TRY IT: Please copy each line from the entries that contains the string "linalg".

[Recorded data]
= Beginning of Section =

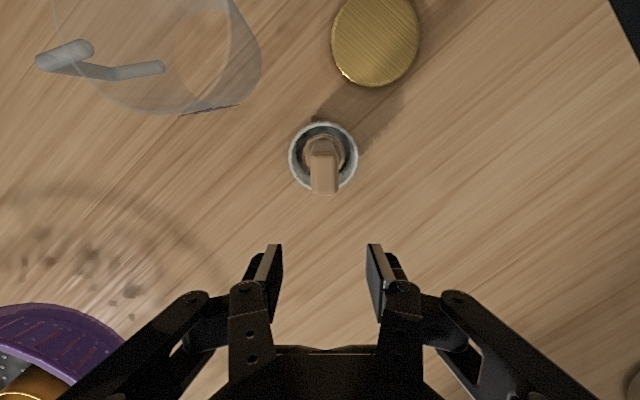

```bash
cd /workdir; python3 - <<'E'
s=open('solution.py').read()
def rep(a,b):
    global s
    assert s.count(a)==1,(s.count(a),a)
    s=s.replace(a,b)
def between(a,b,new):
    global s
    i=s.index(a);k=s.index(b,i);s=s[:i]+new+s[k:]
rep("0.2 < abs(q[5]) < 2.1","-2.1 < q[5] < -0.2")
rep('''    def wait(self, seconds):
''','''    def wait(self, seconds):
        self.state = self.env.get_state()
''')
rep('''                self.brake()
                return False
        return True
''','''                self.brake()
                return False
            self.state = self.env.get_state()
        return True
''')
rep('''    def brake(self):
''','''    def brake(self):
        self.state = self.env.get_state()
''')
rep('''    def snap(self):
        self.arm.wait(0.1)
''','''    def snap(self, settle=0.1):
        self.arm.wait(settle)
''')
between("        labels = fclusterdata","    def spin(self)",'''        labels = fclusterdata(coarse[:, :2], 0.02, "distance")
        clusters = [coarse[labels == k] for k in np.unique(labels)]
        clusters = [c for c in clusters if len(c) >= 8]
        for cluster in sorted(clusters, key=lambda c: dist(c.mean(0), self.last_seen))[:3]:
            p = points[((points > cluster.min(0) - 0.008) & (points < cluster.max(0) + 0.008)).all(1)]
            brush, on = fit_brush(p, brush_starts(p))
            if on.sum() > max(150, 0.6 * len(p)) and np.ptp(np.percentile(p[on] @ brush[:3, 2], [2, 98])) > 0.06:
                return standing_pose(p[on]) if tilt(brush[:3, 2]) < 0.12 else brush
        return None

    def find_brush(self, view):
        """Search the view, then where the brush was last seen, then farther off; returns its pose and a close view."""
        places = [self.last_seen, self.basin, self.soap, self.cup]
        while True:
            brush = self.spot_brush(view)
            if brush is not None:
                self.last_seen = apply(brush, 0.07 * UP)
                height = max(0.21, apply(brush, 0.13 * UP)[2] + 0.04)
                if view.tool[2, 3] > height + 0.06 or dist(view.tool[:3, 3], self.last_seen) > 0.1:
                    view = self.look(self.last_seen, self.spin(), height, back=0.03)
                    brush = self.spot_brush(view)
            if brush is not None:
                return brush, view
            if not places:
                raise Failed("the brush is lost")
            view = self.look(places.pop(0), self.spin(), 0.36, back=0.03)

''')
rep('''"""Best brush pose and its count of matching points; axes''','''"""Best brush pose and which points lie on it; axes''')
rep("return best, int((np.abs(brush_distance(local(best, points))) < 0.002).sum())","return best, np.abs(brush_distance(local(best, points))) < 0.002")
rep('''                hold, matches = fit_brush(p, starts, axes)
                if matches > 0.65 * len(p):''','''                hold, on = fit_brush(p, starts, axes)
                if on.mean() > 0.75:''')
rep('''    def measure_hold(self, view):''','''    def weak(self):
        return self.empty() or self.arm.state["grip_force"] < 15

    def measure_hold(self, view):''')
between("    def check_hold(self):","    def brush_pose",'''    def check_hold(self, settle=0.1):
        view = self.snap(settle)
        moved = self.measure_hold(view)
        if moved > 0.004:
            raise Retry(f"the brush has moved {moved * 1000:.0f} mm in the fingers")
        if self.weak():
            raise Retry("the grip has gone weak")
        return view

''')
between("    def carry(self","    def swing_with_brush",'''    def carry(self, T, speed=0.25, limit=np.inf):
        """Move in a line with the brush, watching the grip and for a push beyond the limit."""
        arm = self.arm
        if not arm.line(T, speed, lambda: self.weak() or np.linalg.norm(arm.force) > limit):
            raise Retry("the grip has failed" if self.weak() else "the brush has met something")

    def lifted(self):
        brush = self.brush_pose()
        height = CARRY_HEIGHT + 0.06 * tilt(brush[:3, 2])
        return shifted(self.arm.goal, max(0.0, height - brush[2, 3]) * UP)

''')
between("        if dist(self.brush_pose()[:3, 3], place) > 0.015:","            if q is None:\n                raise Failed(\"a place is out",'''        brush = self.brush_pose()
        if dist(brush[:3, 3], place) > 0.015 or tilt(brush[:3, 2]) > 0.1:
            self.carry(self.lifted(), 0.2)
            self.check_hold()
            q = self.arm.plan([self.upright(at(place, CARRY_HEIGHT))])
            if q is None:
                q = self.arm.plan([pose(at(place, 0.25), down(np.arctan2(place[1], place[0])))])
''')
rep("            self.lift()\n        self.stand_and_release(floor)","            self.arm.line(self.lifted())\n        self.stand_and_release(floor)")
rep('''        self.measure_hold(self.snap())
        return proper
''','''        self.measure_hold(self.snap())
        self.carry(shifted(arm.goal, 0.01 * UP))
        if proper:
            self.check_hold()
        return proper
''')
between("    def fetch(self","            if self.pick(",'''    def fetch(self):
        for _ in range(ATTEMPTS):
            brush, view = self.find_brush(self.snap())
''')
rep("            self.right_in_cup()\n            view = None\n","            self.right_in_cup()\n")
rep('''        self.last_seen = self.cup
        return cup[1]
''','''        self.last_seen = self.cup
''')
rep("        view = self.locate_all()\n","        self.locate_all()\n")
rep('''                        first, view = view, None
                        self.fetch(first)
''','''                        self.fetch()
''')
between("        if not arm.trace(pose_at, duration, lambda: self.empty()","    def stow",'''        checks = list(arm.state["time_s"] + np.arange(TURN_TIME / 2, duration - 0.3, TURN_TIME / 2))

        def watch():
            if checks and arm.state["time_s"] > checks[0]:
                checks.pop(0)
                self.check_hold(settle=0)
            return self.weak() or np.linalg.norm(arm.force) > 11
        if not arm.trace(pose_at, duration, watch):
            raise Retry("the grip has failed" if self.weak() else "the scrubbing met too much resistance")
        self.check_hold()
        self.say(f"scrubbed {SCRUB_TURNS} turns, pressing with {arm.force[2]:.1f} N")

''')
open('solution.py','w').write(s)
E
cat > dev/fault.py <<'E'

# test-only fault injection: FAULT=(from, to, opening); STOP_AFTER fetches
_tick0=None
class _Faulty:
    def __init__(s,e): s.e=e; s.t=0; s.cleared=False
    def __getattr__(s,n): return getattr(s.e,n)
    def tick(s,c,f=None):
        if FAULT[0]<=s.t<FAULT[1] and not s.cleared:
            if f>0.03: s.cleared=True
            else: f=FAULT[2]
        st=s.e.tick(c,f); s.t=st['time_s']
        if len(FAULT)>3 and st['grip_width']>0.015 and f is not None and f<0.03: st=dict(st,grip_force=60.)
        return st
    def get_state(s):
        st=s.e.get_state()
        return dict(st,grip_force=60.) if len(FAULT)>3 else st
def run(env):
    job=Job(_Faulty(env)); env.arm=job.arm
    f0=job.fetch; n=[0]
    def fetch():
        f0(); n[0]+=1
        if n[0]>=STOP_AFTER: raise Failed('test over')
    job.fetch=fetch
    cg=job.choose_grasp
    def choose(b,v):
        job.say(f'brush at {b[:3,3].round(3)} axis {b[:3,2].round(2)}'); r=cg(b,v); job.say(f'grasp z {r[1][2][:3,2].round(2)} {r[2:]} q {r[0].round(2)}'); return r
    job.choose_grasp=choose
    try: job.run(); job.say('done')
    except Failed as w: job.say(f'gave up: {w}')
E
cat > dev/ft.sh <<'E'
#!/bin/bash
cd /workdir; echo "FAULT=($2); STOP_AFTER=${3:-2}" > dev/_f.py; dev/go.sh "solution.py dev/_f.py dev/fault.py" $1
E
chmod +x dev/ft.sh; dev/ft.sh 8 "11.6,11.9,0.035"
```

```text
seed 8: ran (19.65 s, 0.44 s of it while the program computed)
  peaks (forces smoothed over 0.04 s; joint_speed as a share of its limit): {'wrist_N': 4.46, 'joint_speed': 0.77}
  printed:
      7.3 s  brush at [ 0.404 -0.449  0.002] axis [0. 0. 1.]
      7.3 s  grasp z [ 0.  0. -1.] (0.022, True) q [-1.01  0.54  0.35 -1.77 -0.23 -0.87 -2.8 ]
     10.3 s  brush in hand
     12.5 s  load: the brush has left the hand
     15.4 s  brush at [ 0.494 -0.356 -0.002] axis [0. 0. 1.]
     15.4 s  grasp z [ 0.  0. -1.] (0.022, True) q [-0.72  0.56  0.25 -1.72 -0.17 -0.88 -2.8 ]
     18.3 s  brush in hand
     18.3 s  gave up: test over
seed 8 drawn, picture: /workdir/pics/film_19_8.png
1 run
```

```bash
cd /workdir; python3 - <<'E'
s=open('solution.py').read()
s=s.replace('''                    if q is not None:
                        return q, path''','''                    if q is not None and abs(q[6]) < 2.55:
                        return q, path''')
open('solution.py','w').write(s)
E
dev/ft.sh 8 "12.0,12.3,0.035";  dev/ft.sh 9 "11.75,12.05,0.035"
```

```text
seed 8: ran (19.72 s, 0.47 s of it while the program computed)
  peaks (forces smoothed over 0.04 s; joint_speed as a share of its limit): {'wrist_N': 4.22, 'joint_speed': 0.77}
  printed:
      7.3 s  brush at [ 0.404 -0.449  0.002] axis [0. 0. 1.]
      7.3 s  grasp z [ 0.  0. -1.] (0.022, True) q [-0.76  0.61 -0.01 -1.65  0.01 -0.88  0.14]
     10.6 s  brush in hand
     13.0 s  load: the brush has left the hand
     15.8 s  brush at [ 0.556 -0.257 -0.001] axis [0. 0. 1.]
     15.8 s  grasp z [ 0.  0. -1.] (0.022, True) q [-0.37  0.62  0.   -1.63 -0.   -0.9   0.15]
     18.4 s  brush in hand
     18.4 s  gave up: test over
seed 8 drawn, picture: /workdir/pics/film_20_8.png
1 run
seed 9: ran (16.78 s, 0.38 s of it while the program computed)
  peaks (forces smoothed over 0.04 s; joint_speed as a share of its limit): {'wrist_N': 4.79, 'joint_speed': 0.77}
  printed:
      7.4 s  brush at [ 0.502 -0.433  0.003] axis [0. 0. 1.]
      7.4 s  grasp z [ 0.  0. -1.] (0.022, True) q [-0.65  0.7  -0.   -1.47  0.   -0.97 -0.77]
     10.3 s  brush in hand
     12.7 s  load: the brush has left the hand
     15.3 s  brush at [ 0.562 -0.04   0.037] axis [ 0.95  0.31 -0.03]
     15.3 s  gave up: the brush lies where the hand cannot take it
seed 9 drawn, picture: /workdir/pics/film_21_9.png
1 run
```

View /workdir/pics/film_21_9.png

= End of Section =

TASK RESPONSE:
        if not arm.line(T, speed, lambda: self.weak() or np.linalg.norm(arm.force) > limit):
            return self.weak() or np.linalg.norm(arm.force) > 11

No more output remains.